Debby and her siblings are of the view that having Glen back at home and out of the facility may actually increase his quality of his life. “A lot of people have been telling me that facilities have been known to make their health decline,” she says. “I was cautioned if he remained in a facility, he would probably be gone within a year. That is not OK with me to hear that. I don’t like the idea that my father could possibly be gone in a year and die in a facility instead of around loved ones.”

At 78 years old, Glen still remains in excellent health and great spirits in spite of the disease’s debilitating effects on his mind. Part of that, she says, is just having stimulation from different sources. “I feel as a musician and as a singer, he needs music around him every single day,” says Debby. “One time I was there, we had a DVD playing of some of Dad’s old TV shows. He would be walking around the room, and then would walk over to the TV and go, ‘Wow … there’s Dean!’ It was him and Dean Martin. Then my grandma and grandpa came on, and he looked and said, ‘Oh there’s my mom! And there’s my dad! Oh, I love it!’ He was just standing there watching them sing. Music is what stimulates him.

“He doesn’t sing a lot anymore, but I think that’s because he can’t hear very well anymore,” continues Debby. “But his guitar is there in the facility for him when he wants to play it. It’s funny,” she adds with a smile, “when I’m with him and he’s playing guitar, he will keep reverting back to the old songs that he grew up listening to like old Hank Williams riffs. He just keeps going back to that instead of playing the songs that he made famous, which I find interesting. I guess that’s what Alzheimer’s does: you want to keep going back to the past.”

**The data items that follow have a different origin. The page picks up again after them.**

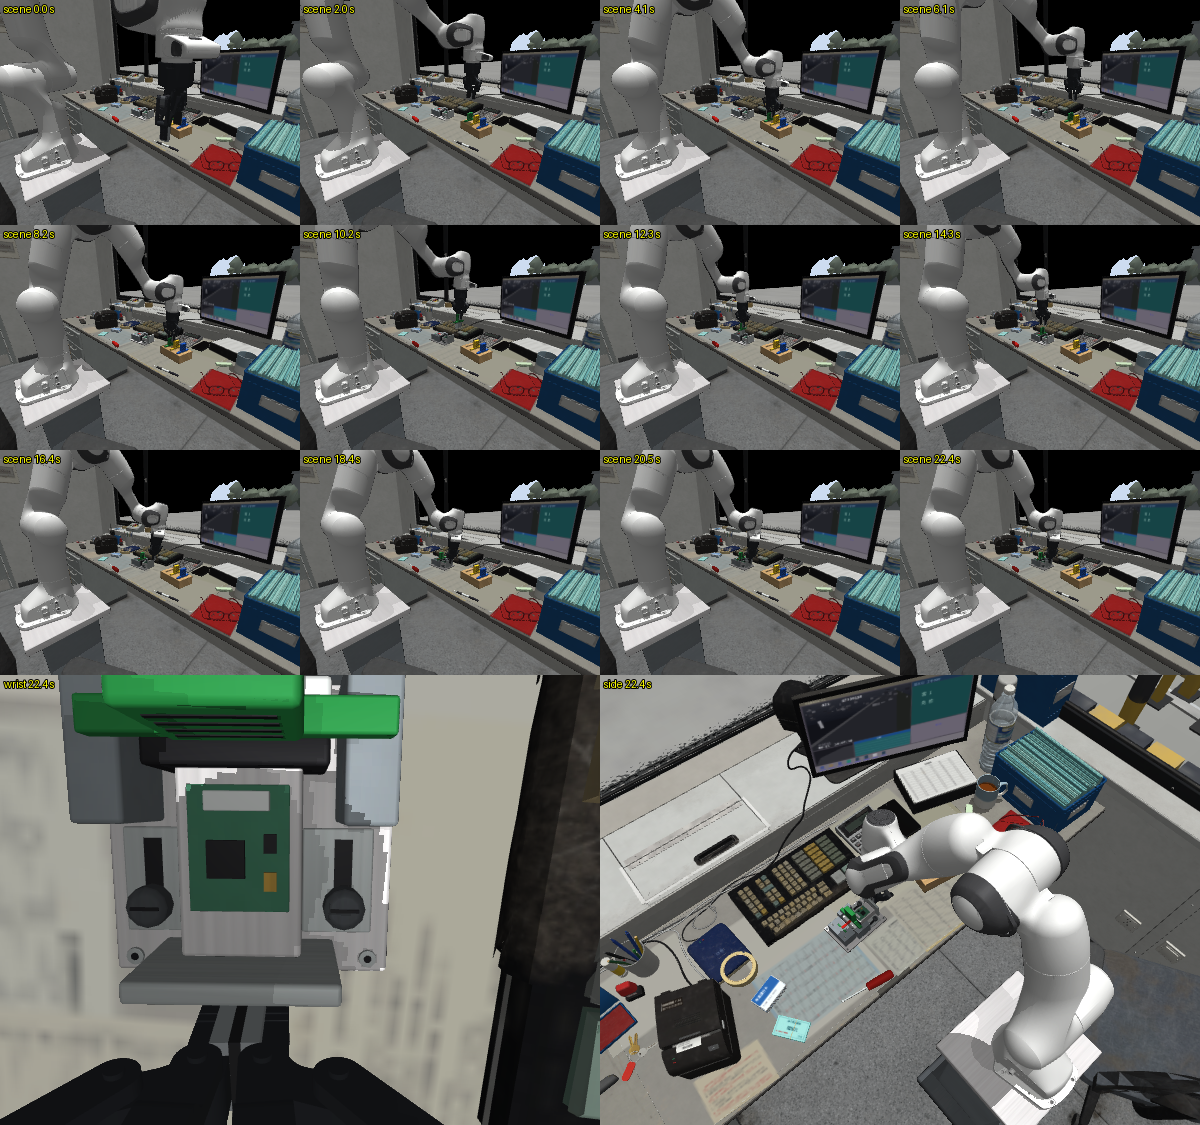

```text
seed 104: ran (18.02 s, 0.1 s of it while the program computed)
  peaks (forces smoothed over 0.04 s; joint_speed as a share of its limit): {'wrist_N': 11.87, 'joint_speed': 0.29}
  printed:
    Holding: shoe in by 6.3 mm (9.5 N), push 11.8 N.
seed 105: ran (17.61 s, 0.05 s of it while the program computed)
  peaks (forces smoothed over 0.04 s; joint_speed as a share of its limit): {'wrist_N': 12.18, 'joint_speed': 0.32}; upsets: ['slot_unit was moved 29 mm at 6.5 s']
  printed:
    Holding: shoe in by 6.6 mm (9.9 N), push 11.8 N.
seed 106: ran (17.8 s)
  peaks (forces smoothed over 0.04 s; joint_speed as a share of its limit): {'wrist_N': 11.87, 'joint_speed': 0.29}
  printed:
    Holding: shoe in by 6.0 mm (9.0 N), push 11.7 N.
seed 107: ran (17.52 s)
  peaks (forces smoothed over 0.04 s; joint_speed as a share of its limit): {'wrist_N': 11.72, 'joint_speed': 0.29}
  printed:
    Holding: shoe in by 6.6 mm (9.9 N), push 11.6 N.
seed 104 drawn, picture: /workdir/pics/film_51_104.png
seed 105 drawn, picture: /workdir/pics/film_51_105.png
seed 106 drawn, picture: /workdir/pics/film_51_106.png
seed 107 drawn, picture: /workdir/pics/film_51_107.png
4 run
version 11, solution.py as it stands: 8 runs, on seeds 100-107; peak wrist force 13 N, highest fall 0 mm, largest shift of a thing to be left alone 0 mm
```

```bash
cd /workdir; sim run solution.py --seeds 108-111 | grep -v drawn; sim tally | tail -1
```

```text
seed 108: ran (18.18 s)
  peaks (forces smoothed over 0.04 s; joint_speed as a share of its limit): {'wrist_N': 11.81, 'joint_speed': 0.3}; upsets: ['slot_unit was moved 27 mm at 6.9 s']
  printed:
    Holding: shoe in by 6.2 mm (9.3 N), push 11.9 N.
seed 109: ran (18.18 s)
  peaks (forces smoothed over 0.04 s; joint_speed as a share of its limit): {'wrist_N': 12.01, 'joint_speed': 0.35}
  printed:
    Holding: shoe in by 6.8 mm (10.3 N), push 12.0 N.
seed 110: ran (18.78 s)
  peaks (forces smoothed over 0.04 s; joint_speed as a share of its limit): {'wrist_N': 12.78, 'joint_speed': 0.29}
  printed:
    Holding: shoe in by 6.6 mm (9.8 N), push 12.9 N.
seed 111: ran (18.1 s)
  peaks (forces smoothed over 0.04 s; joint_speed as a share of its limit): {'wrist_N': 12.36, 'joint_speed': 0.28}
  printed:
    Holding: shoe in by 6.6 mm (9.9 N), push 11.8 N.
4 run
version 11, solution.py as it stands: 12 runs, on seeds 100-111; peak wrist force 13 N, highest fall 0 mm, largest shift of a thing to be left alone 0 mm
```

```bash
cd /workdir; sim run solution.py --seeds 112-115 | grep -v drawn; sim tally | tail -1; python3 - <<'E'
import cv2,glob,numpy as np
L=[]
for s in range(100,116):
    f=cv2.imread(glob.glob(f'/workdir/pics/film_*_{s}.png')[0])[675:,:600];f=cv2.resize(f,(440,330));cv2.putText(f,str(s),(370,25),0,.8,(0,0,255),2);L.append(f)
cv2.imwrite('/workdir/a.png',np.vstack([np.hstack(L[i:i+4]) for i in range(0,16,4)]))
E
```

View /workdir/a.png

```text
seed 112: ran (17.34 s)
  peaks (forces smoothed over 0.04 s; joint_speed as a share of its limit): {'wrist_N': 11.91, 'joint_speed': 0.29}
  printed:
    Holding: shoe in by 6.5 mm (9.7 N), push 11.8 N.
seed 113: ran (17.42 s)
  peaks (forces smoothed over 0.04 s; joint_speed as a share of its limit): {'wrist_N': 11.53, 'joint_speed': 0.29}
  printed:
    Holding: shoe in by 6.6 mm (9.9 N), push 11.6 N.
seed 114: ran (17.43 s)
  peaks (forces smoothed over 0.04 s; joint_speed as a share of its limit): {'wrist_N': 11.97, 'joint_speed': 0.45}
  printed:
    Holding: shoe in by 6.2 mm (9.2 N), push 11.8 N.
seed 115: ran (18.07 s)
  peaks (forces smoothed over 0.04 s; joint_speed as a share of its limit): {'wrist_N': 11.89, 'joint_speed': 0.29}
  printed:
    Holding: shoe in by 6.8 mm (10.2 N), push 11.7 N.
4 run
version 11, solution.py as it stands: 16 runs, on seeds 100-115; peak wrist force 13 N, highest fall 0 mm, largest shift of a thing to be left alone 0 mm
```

And though she and her siblings can’t go back to the past with their father, they do have the future ahead of them, along with the wish to have Dad back home.

“My dad is left in a facility to eat his meals by himself, sometimes get shaved and sometimes get his hair washed if the caregivers can get that done,” Debby says with a shaky voice. “That is something I feel a loved one could handle and get done. My heart won’t let me be OK with this situation. I just hate it for him because it’s not right.

“Sometimes he breaks down crying when I’m with him,” she adds. “He’ll hold my hand, and he’ll just start crying. He’ll say, ‘I love you so much. Thank you, my precious daughter, for being my best friend.’ He’ll say that to me, and that shocks me because he’s still in there. Unfortunately, my hands are tied, and I can’t do anything about it. So all I can do is come to Nashville and sit with my dad and hold his hand and tell him I love him and just be with him as much as I can. I just want my dad to have the best quality of life he can possibly have, surrounded by loved ones for every phase that this disease will take him.”